À Cuba, Raúl Castro quitte la tête du Parti communiste à quelques jours du soixantième anniversaire de l'épisode de la « baie des cochons », qui avait échoué grâce à son action. Coartisan de la révolution de 1959, ministre de la défense de Fidel, le frère du Lider Maximo avait y compris joué un rôle dans le rapprochement de l'île avec l'ex-puissance soviétique.

À la tête du Parti communiste (PC) de Cuba depuis la retraite de son frère Fidel, Raúl Castro n’a jamais rien laissé au hasard, pas même sa sortie de la vie politique. Son départ à quelques semaines de son quatre-vingt-dixième anniversaire, a été annoncé au moment où Cuba célébrait les soixante ans de la riposte victorieuse des forces armées de la révolution à la tentative de coup d’État fomentée par la CIA, laquelle avait été sommée par le président Kennedy d’en finir au plus vite avec ce pouvoir révolutionnaire installé aux portes des États-Unis. Si la légende retient la figure du Che, Ernesto Guevara, repoussant le 17 avril 1961 les commandos d’émigrés, appuyés par la marine américaine dans la baie des Cochons, l’histoire doit rendre justice à l’organisateur de cette riposte-éclair.
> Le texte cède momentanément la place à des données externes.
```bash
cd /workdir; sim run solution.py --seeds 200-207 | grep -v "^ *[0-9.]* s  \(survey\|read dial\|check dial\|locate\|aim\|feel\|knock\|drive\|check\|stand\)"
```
En effet, John Fitzgerald Kennedy et ses conseillers avaient sous-estimé Raúl Castro, ministre de la Défense depuis la proclamation du gouvernement révolutionnaire, en janvier 1959. En deux ans, Raúl Castro, a doté Cuba d’une véritable armée populaire, encadrée par les anciens guérilleros et intégrant des officiers d’ancien régime, après une sélection pour le moins sévère. Rien de tel, pour calmer les ardeurs contre-révolutionnaires que l’exécution sans autre forme de procès de 71 militaires et policiers, fusillés à Santiago de Cuba, sur l’ordre direct de Raúl Castro.

CHEVILLE OUVRIÈRE DU RÉGIME

Le petit frère du Lider Maximo avait été formé à bonne école. Dès 1952, alors que Fidel, licencié en droit et docteur en sciences sociales, envisage une carrière d’avocat, Raúl effectue un long séjour derrière le rideau de fer. De retour à Cuba, en 1953, il adhère au Parti communiste, ce qui ne l’empêche pas le 26 juillet de la même année de lancer avec Fidel une attaque armée contre la caserne Moncada, à Santiago de Cuba.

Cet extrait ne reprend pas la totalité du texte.